TV and radio personality Glenn Beck is urging older Americans to return to work to keep the economy going despite the coronavirus infection risks.
Younger people, he said, could stay home to protect themselves from the virus that causes COVID-19 while older people ― who the Centers for Disease Control and Prevention says are more prone to the most serious cases ― should keep working.
“I would rather have my children stay home and all of us who are over 50 go in and keep this economy going and working,” he said in comments posted online by Media Matters. “Even if we all get sick, I’d rather die than kill the country.”
Beck’s comments came after he said he was concerned that Democrats would “jam down” the Green New Deal in economic stimulus legislation while Americans are home “panicked” over COVID-19.
Sending older people to work, he seemed to imply, would prevent that legislation.
“It’s not the economy that’s dying,” he said. “It’s the country.”

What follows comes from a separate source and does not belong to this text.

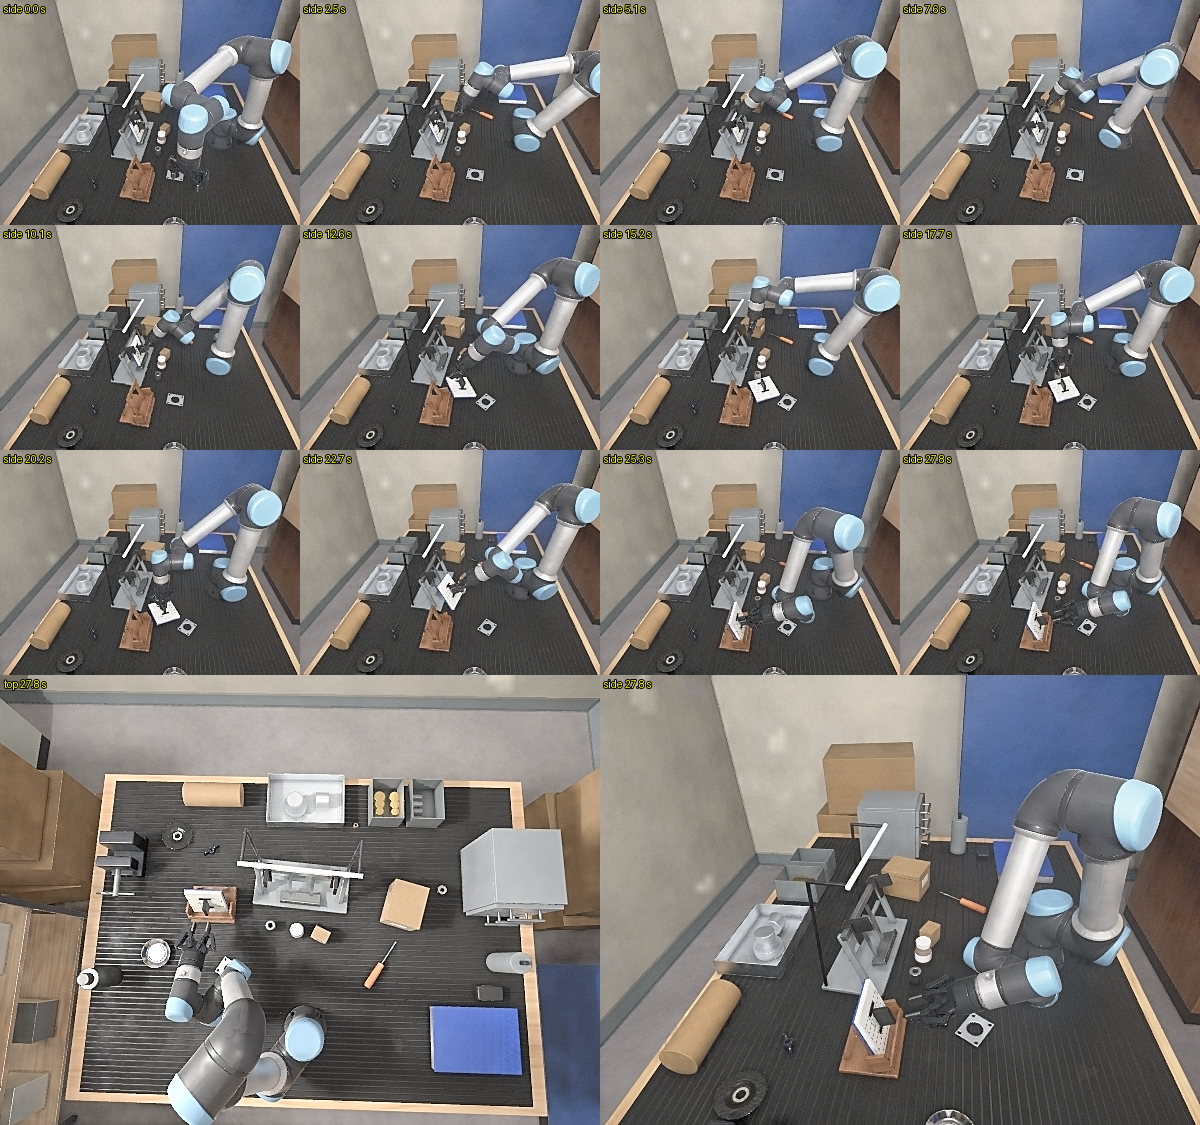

Beck was among the numerous voices on the right opposed to the Affordable Care Act a decade ago, claiming it would lead to “death panels” that would ration care to determine who gets lifesaving treatment and who doesn’t.
At the time, he argued nature or market forces should kill older people instead.
“I would rather have nature off grandma, you know?” he said in 2010. “I’d rather, I’d rather have the free market off grandma because then nobody is controlling it.”
While the “death panels” never appeared, Beck now seems to be making a more direct appeal to both nature and markets to “off grandma.”
His latest call echoed comments by Texas Lt. Gov. Dan Patrick, who this week said he’s “all in” on reopening businesses even if it means he could die as a result of infection.
Patrick claimed “lots of grandparents” agreed with him.